Should RevOps or Management Police Sales?

A debate has existed in the sales community for years. Whose job is it to police the sales team — sales management or RevOps (Revenue Operations)? I won’t bury the lead here. The answer is sales management.

Some people disagree with me here, but those people are wrong.

When it comes to enforcing sales policy, the RevOps team has two jobs.

1) Build an infrastructure that makes it easy for sales reps to do their job without circumventing policy.

2) Put in place mechanisms that make it easy for sales management to enforce policies.

A flowchart with people that represent putting a structure in place for your revenue and sales teams.

The reason many sales leaders don’t see this as their job is because someone else has always taken care of it. Teams for which this is true are often stuck in a negative cycle. It goes something like this:

Messy operational infrastructure and poor documentation make it difficult for sales reps to understand or follow the rules. Sales reps constantly break the rules — usually out of necessity or ignorance. Sales managers don’t have visibility into the issues, so the RevOps team finds it easier to cut out the middle-man and go straight to the reps. This becomes a full-time job, so the infrastructure never gets built. The only people with the knowledge necessary to police the sales team work in operations.

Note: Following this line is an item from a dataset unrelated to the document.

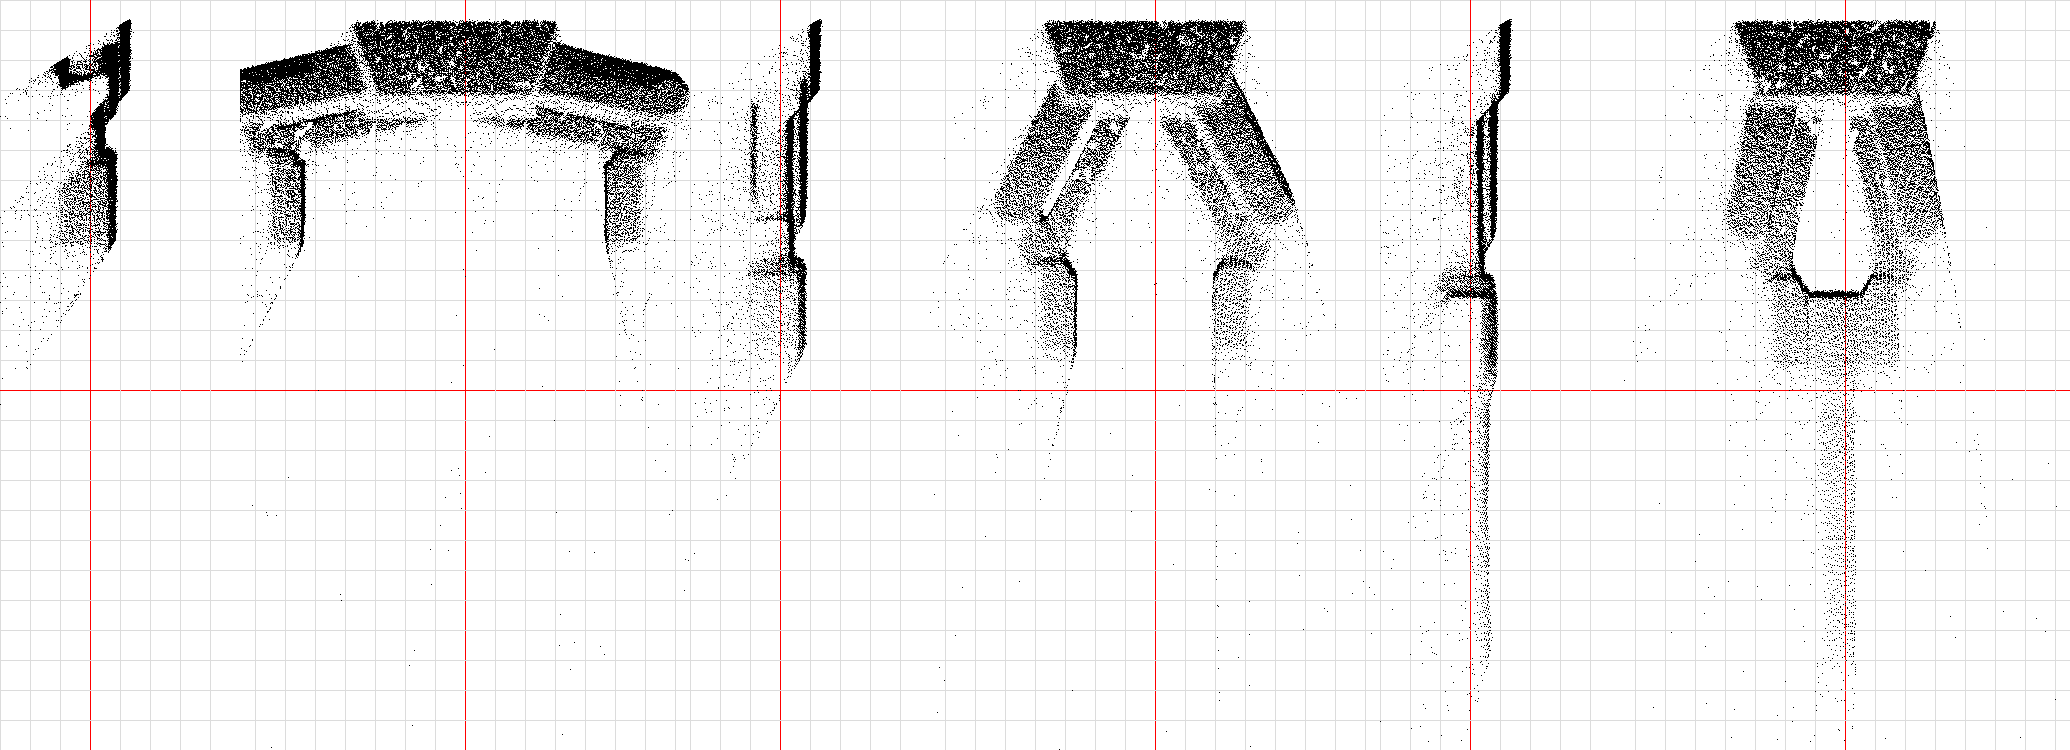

For inexperienced RevOps teams, this can even be a good thing because it creates a moat. You can’t fire the only person who knows how to clean up the pipeline. Many sales teams don’t know what a strong RevOps team looks like, so all they see is someone working hard to keep everything together. They see a rockstar.

What these teams don’t realize is that every minute that the RevOps team spends policing sales reps is a minute they are not dedicating to building a better infrastructure. This is not a scalable setup.

Fortunately, all is not lost. I’ll share three simple tips that can help your RevOps team turn in their gun and badge.

Police lights meant to represent the revenue operations or sales management team policing the sales team.

 

Use Salesforce Validation Rules

Validation rules are every RevOps team’s secret weapon. If you’ve ever tried to save a record in Salesforce, only to get a red error message telling you to fill in a field, then you have experience dealing with validation rules.

If sales reps are failing to input or change data when expected, you should use validation rules to stop reps from saving records that are out of compliance. For example, if sales reps keep forgetting to add a Primary Contact on an opportunity, write a validation rule requiring that all opportunities have a value in Primary Contact before saving.

Pro Tip: Validation rules are super flexible, so try to make them specific. For each opportunity stage, I write a validation rule that forces reps to complete certain tasks before moving to the next stage.

Use Email Alerts

If you’re like most of my clients, there are probably a ton of email alerts set up in your Salesforce instance. Most of them are probably celebratory — announcing big wins or stage advancement. I also wouldn’t be surprised if nobody at the company remembers why some of them were created. What you’re unlikely to find is email alerts that help call out bad behavior.

There are some behaviors that don’t lend themselves to validation rules. For example, letting stale opportunities sit around without ever being closed. The reason validation rules aren’t helpful here is because stale opportunities aren’t being updated, so a mechanism that stops them from saving updates is worthless.

For these behaviors, I suggest building email alerts. One of the most common examples is open opportunities with close dates in the past. I build workflows that send an email alert to the rep one day after the close date. Three days after the close date the rep and their manager get an alert. Three days later the rep, their manager, and the head of sales get an email.

Build an Exceptions Dashboard

My favorite way to handle policy violations is by making them visible to the team. This is easy with a dashboard that shows policy violations and calls out the violators. I’ve heard these called exceptions dashboards or “clean your room” dashboards.

Some components I like to add to this dashboard are:

  • Open ops with close dates in the past
  • Opportunities missing value
  • Opportunities older than x days in stage
  • Leads in new status older than x days

Implementing these three simple tips should allow your RevOps team to hand the job of policing sales reps back to the sales management team. This will provide some much needed bandwidth to do their real job — preparing your company for growth.